I've no problem with the alteration of some facts in order to make a more compelling story. Thus, the fact that Chagall and his wife did not make the trip with Werfel and Heinrich Mann but went at a different time, or that there were actually up to a dozen people working with the committee (many of them European), or that Fry hardly ever personally escorted any of the people into Spain, I see as normal poetic license.
However, to say that the Miriam Davenport character is a composite - but then to steal the name of a real person who died during the production in order to present a terribly ugly and false portrait of her, is not forgivable. From what I've read (including her journal), the real Davenport was a very young, sweet idealistic person whose fiance was trapped in Yugoslavia, not the coarse, promiscuous and tough creature given this name in the movie - (and given a fictitious physical ailment).
And to make Fry a bizarre, hesitant, effete man who affects a dandy's guise - is absurd. Again, from what I've read, the real Fry was smart, straightforward, strict, and decisive. (And he didn't die penniless, but was teaching classics at a New England prep school).

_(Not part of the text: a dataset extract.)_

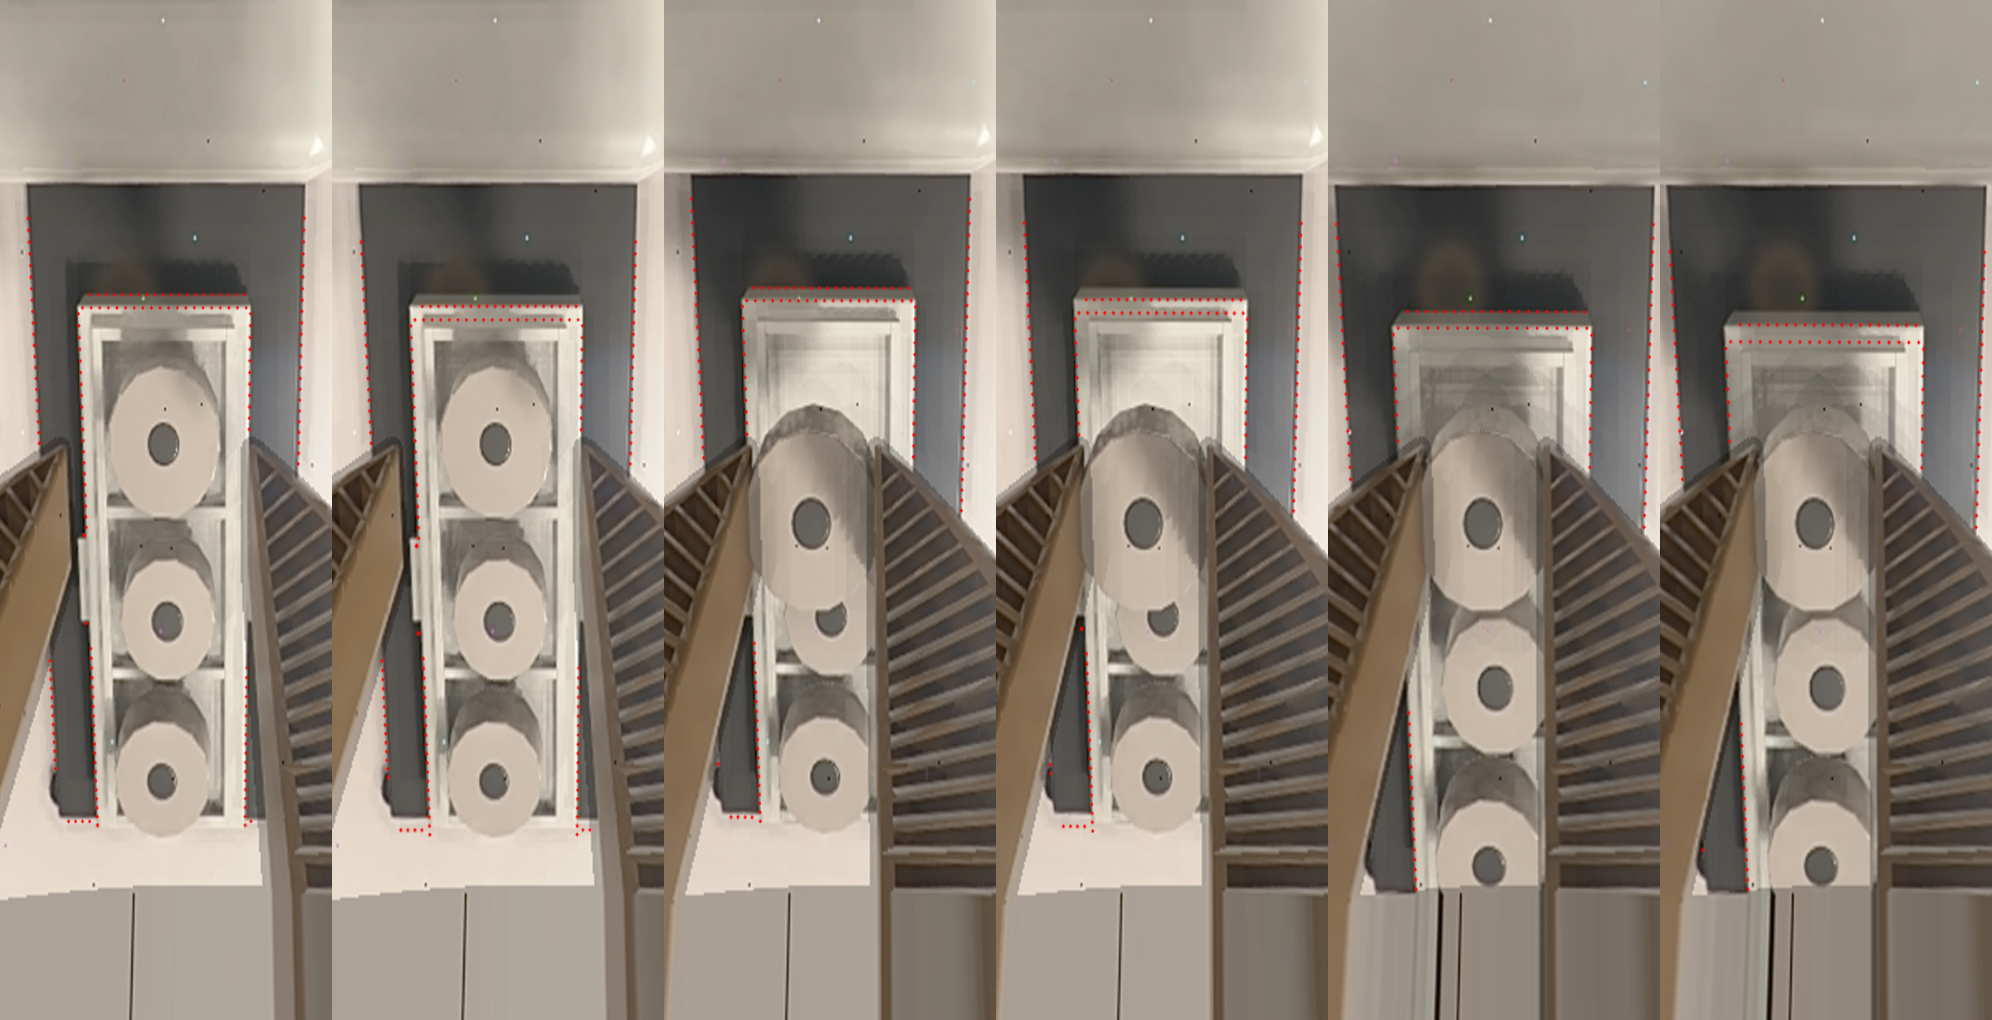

No one in the movie addresses the central moral question - why should the lives of those in the arts be more precious? The vast majority of those saved, had done their best work long before (Arendt is the obvious exception) - they weren't being saved for their future contributions so much as their past. Would it not be at least arguable that those saved should be those who were most involved in charitable works, had the greatest "heart"? Or that those saved should be those whose past indicated the most practicable help to the U.S. should it get into the war? Or that those saved should be those who had the closest family relation to American citizens? The movie's failure to address these questions - and blithe assumption that those in the arts are simply superior to the rest of us, so their very lives are more worthy of preservation - is deeply annoying.
Moreover, the movie fails to convey any sense of the value of the particular people saved. We need to know why these particular people are so important to Fry and others. Why could they not give the viewer a sense of the writing of Heinrich Mann, Feuchtwanger or Werfel? Why could they not show a single canvas of the work of Duchamps, Ernst or Chagall? Why could they not show some of the sculpture of Lipschutz? The political musings of Arendt? We need to know why these people are so critical.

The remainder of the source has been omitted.